The man’s feet were bare, and striped with a tan that gave away his preference for flip-flops.  His calves were well-defined and muscular, and dotted with just the right amount of hair to make them ooze masculinity.  Knee-length board shorts covered his thighs.  But the shorts were damp, and his quads strained against the fabric.

I tried to force my stare up more quickly, but it only got as far as his stomach before it resumed its unhurried pace.

His abs were the kind which graced the covers of fitness magazines; they were lean and toned and they made my pulse jump unexpectedly. 

His hands rested just below his waist, pushing down the band on the top of his shorts and exposing the rigid line of his hip bone.

Sexy.

Never before had I understood the meaning of the word so completely.

A slow, creeping heat carried up my own body as I examined his.

The balls of my feet tingled.  Goosebumps rose on my legs, clashing distinctly with the warmth between them.

Oh!
The little gasp in my mind very nearly escaped from my mouth too.

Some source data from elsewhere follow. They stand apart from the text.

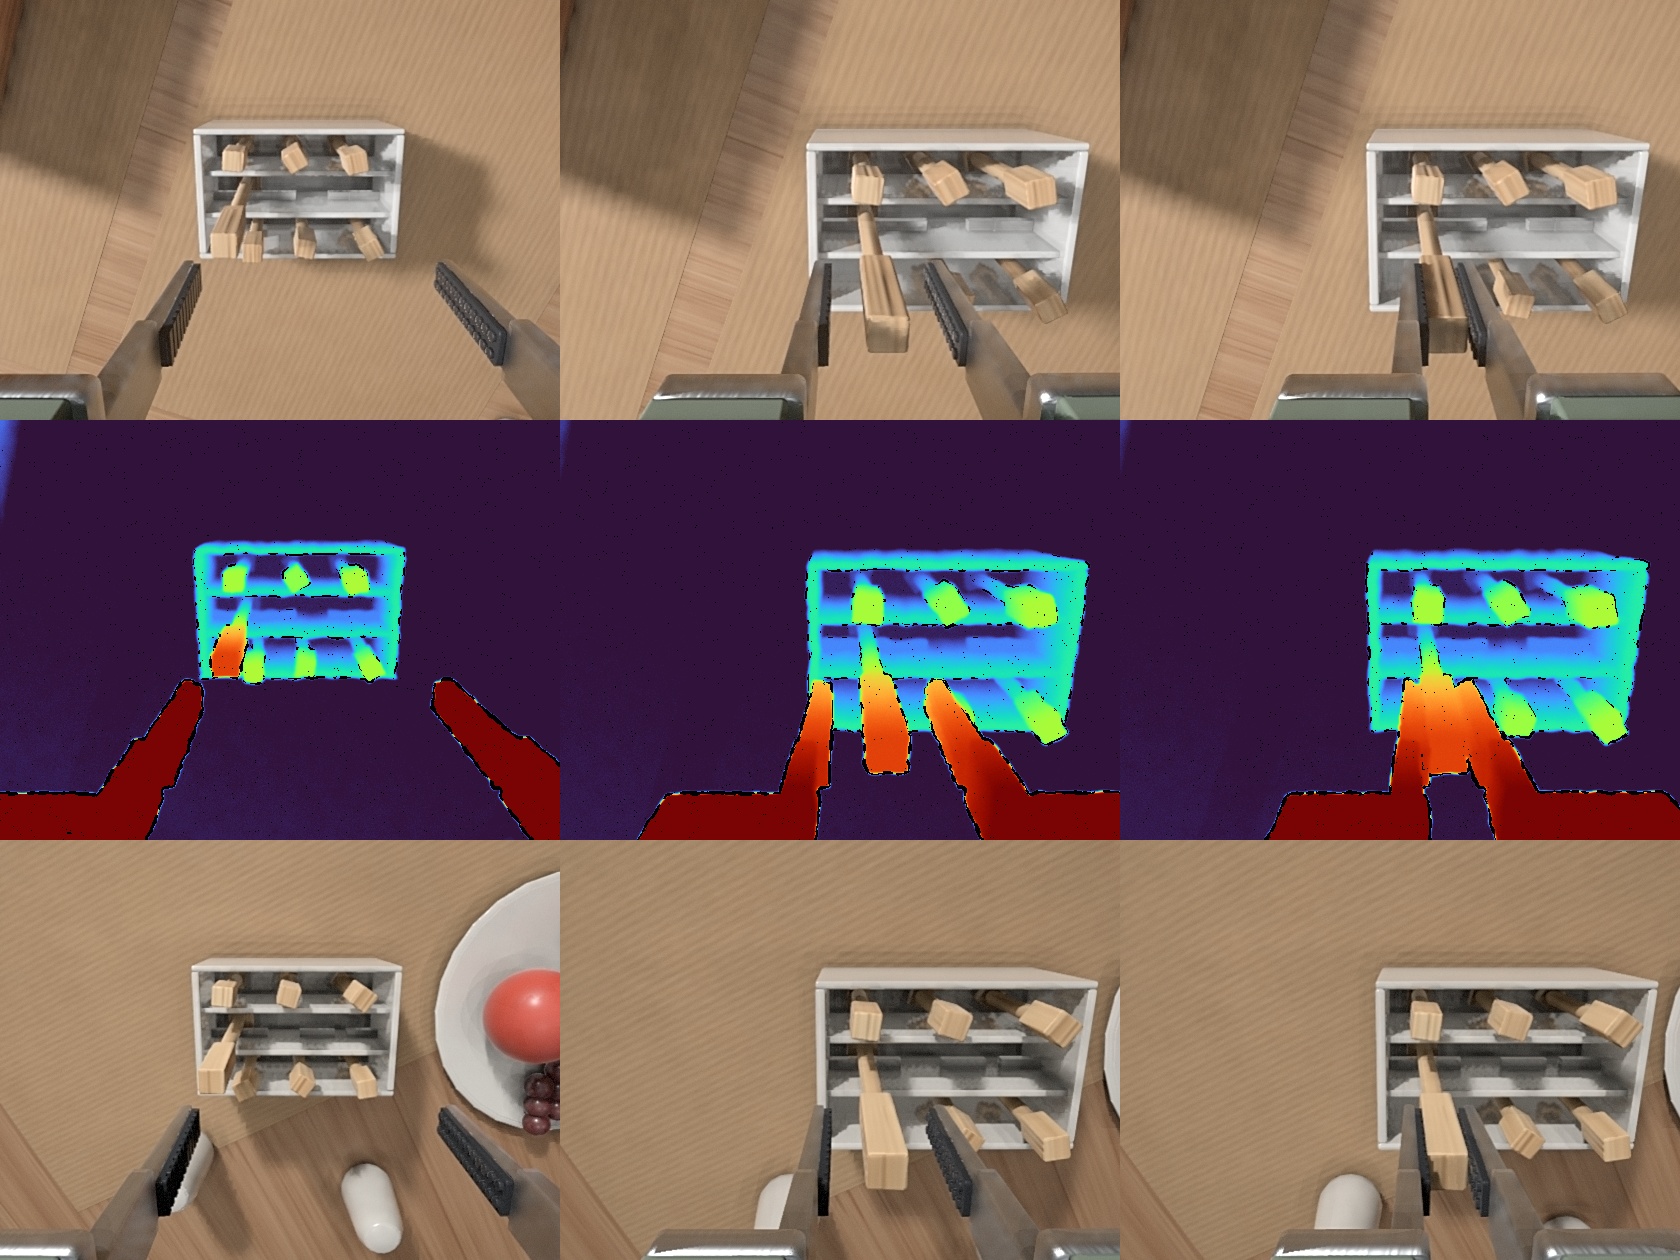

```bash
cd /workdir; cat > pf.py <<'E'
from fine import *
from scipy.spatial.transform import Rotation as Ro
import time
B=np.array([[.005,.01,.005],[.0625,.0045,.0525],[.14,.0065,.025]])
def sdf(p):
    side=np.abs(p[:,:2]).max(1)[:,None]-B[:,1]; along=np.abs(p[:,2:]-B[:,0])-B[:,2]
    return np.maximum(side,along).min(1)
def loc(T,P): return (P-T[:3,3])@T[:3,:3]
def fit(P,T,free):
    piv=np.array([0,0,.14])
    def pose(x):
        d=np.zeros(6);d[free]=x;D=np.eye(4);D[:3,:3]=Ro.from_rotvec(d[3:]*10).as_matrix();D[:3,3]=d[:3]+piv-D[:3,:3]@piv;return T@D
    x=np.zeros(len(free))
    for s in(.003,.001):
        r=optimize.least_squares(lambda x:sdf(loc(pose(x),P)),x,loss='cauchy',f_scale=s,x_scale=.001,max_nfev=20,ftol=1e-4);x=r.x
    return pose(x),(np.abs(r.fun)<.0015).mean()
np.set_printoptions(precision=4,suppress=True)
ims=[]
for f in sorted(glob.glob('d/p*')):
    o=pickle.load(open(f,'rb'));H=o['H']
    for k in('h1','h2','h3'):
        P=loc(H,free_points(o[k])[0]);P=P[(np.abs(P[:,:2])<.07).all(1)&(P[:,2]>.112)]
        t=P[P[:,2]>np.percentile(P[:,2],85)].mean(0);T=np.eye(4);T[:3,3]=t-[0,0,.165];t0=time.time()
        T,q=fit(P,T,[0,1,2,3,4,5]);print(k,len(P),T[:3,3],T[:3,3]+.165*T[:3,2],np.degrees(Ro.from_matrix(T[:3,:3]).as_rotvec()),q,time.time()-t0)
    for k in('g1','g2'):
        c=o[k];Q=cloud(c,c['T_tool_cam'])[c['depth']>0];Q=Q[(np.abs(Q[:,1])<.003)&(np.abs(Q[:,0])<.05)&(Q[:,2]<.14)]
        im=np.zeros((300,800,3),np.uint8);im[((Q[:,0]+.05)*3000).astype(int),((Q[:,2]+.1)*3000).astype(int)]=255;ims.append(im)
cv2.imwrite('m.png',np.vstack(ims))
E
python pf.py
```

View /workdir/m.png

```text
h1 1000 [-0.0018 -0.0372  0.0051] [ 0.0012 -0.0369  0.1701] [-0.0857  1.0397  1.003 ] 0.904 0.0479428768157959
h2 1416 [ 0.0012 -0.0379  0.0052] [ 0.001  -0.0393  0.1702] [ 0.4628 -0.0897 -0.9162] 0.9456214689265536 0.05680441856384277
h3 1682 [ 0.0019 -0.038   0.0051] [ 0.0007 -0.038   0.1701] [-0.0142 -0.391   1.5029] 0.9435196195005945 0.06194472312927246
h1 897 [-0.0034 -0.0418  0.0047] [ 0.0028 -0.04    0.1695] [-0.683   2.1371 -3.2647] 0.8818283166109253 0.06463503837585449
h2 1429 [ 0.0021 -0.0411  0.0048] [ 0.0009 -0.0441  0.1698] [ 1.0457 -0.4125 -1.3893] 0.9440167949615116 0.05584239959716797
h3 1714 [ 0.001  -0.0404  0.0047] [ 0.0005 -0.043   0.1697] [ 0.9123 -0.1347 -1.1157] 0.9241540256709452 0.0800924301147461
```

The man lifted one of his hands off his hip, and my eyes followed it up as it found its way to his mess of sandy-blonde hair.  I watched it give his locks a yank, then finally, I turned my attention to his face.

And I froze.

He wasn’t a stranger at all.

His chiseled jaw.  His amber-flecked eyes.  His curved lips.

I’d seen them before.  Yearbook photos.  Halls of fame.  I knew him because
everybody
knew him.

Theodore Kimball Marcus.

The guy who saved me was Teekay M., the playboy, swim-star drop-out who once owned the keys to the kingdom that was my high school.